Когда значения КТ, генерируемые в результате последовательного разбавления запасов вируса Денге известными инфекционными титерами, выводятся на ранее сгенерированную стандартную кривую, данные по образцам в диапазоне от 08 до 8 000 ПФУ на реакцию, как видно, находятся в пределах диапазона тех, которые подвергаются стандартной РНК. Это указывает на то, что образцы вируса Денге с широким спектром инфекционных титеров могут быть проанализированы в то же время при использовании этого метода. Этот анализ дополнительно оценивается на его применимость к проверке антивирусных агентов против вируса Денге.
При лечении 50 микрограммами на миллилитр MPA наблюдается сокращение примерно на 99,87% культуры контроля, обработанной DMSO. Наконец, приложения этого анализа с другими вирусами РНК тестируются. Когда запас штамма вакцины против вируса желтой лихорадки 17D подвергается прямому РТК ПЦР, стандартная кривая генерируется с хорошей прямой корреляцией между вирусом титры и значения КТ.

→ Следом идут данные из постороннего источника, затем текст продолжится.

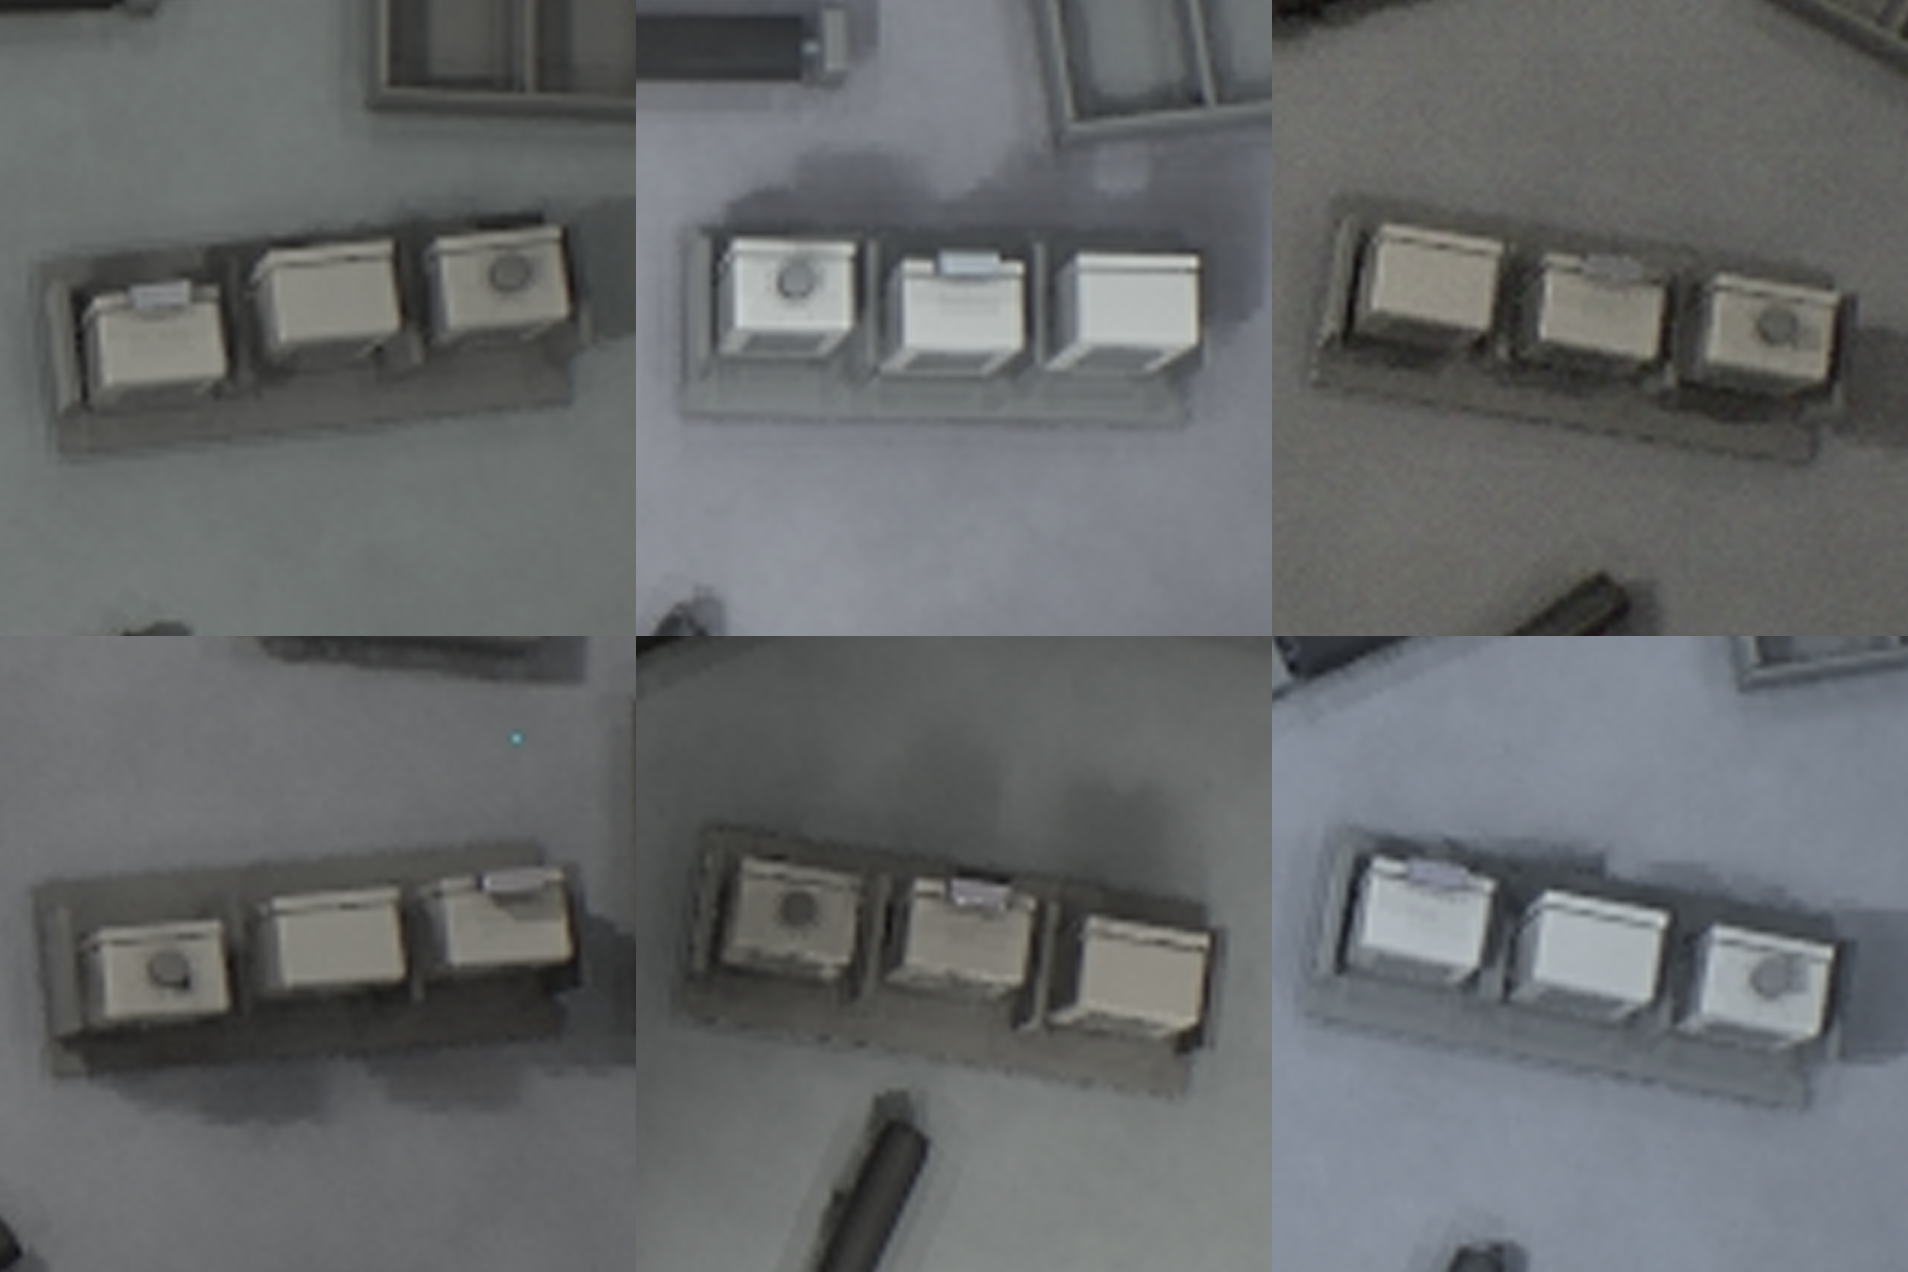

Аналогичным образом, прямой анализ РТК ПЦР вируса кори и сырого штамма вируса чикунгунья дает хорошую регрессию между инфекционными титрами и значениями КТ. Этот метод проложит путь для исследователей в области скрининга исследования. Разрешение большого количества образцов для изучения новых противовирусных препаратов равно упрощенно.
Не забывайте, что работа с повторно инфекционными материалами может быть чрезвычайно опасной и такие меры предосторожности, как использование средства индивидуальной защиты и чистый шкаф биобезопасности всегда должны быть приняты при выполнении этой процедуры.